2.7 Statistical analysis
Statistical analysis and plots were generated using R statistical software (v4.2.1; R Core Team 2022, Austria). Normalities of the distributions were assessed using a Shapiro–Wilk test. Depending on the nature of each distribution, either the ANOVA or Kruskal-Wallis tests were used to analyze differences between the groups. Pairwise comparisons of the groups were performed using Tukey’s Honest Significant Difference or the Wilcoxon rank sum test with a Bonferroni p-value correction. To assess differences between sampling timepoints, a Repeated Measures ANOVA or Friedman test was used; the Repeated Measures ANOVA accounted for Group, Sampling timepoint and the Group:Sampling timepoint interaction. Cows were included as a random effect. Correlations were analyzed using Spearman’s correlation tests with a Holm p-value correction. The effects of hair/skin black area on 25(OH)D production were assessed using linear regression. The threshold for statistical significance was set at p < 0.05.
3 Results
All three groups were comparable in terms of parameters measured at the beginning of the study (Table 4). No adverse effects of UV irradiation were observed in any cow during the study.

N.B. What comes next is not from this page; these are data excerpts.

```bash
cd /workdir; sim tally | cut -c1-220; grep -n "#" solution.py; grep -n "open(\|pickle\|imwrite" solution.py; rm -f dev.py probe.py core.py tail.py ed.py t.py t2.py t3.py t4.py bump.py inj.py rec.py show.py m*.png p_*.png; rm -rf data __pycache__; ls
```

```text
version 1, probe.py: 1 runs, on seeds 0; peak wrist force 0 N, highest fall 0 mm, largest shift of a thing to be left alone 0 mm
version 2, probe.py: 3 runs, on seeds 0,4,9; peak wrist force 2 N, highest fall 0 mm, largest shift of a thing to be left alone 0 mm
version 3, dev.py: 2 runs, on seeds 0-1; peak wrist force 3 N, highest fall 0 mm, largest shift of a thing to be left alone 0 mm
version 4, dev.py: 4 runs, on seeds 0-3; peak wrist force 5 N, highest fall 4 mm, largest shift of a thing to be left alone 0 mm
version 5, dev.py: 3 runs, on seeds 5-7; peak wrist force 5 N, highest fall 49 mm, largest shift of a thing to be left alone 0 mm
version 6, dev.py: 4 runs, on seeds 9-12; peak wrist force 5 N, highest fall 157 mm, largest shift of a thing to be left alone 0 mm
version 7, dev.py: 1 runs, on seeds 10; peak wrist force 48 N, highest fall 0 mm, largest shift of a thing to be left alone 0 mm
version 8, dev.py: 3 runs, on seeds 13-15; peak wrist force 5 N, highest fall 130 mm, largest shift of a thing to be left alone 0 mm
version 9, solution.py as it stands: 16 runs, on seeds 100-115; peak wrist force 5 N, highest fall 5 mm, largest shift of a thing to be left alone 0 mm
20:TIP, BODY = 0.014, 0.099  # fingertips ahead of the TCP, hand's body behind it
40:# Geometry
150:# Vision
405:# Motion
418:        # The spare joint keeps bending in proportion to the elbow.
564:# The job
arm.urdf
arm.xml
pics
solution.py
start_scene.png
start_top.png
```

Table 4. Comparison between the Holstein Friesian cow groups at the first sampling timepoint (day 0) with a one-way ANOVA (x̄ ± SEM).
3.1 25(OH)D production
There were significant differences in blood serum 25(OH)D dynamics between groups (p < 0.05), sampling timepoints (p < 0.001) and group—sampling timepoint interaction (p < 0.001; Figure 2; Table 5). Serum 25(OH)D concentrations in the shaven group increased the most (mean 13.4 ng/mL), followed by those from the unshaved group (mean 10 ng/mL). There was a small nonspecific increase in 25(OH)D concentrations of the control group between the first and second sampling timepoints (mean 5.1 ng/mL) after which the concentrations remained fairly constant. The differences between the 25(OH)D concentrations of the groups were significant (Table 5). 73.3% of cows in the irradiated groups exceeded the insufficiency cut-off (20 ng/mL 25(OH)D), and one cow in the shaved group reached optimal 25(OH)D levels (>30 ng/mL 25(OH)D) (1).
Figure 2. Differences between serum 25-hxdroxyvitamin D (25(OH)D) concentration at day 0 and days 7, 30 and 60 in the three treatment Holstein Friesian cow groups. The shaved group was irradiated daily dose of 80 J/m2. The Unshaved group was irradiated with a maximal dose that daily automatic milking time allowed but did not exceed 360 J/m2. The control group received no irradiation. *statistically significant difference at p < 0.05, **statistically significant difference at p < 0.001.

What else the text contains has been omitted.